Durant la conférence, les organisations de la société civile ont eu la sensation d’être mises à l’écart, après s’être fait confisquer des éventails, des t-shirts et certains prospectus affichant des slogans, comme « la dette tue le développement ». « Nous étions cantonnés à de petits espaces où il faisait très chaud tandis que le forum business se déroulait dans un grand auditorium climatisé », raconte Aurore Pereira, voyant dans cette scène une forme d’illustration des rapports de force.  

Alors que les femmes se retrouvent en première ligne des politiques d’austérité menées par les États, « il y a eu une seule prise de parole féminine sur une dizaine d’intervention lors du lancement de la conférence », regrette la chargée de plaidoyer égalité de genre. « Il faudrait la parité au plus haut niveau des hautes sphères stratégiques », affirme-t-elle, dénonçant le poids de plus en plus important « d’États conservateurs hermétiques aux valeurs onusiennes ». 

 


À lire également : Les pays développés ne respectent pas leurs engagements d’aide internationale en faveur du climat


 

  

Un appel à plus d’ambitions de la part de la France 

  

Enfin, la question du financement des pertes et dommages climatiques reste prégnante, soulève Mathieu Paris. Malgré des prises de parole des États africains et insulaires qui subissent fortement les conséquences du réchauffement climatique y compris sur leurs dettes, « la responsabilité des pays du Nord n’a pas été reconnue », déplore le chargé de plaidoyer du CCFD-Terre solidaire. « Ce sont des discussions qui vont devoir reprendre à Belém [lors de la Cop 30] », soutient-il. Là encore, la question de la nature des financements pose question. « 70 % des financements climatiques sont réalisés sous forme de prêts. De plus, ils vont à des secteurs qui sont rentables, ce qui ne répond pas à la question des pertes et dommages », estime Mathieu Paris, appuyant sur le « lien inextricable » entre dette et climat. 

Si la France s’est prononcée en faveur d’une taxe sur les billets d’avion premium qui servirait à financer « les transitions équitables et la résilience » face au changement climatique, cette mesure « manque d’ambition comparé au rôle que la France pourrait et devrait avoir sur les enjeux de dette », estime Mathieu Paris. « C’est une bonne nouvelle mais ce n’est qu’un début », considère de son côté Aurore Pereira. 

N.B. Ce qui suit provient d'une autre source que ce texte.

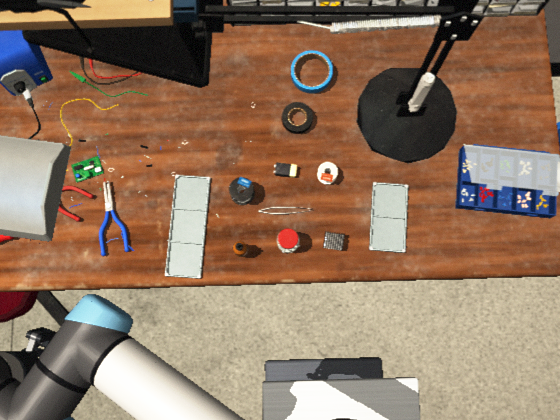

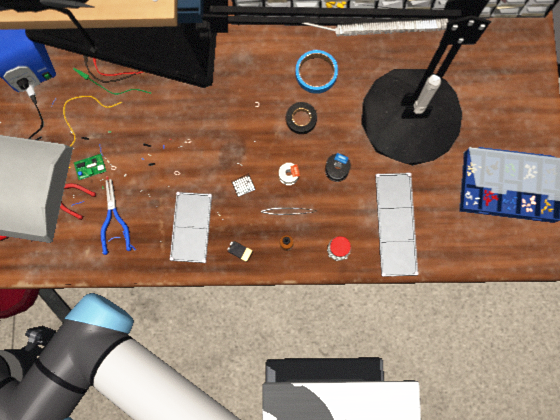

Les deux responsables appellent la France à s’engager pour davantage d’ambition dans le règlement de la dette et le financement du développement lors des prochains rendez-vous internationaux, notamment lors de sa présidence du G7 en 2026. Parmi les mesures défendues par le CCFD- Terre solidaire, se trouve par exemple l’annulation de certaines dettes trop pesantes, des financements climat d’origine publique ou encore des critères de transparence accrus dans les contrats de prêts.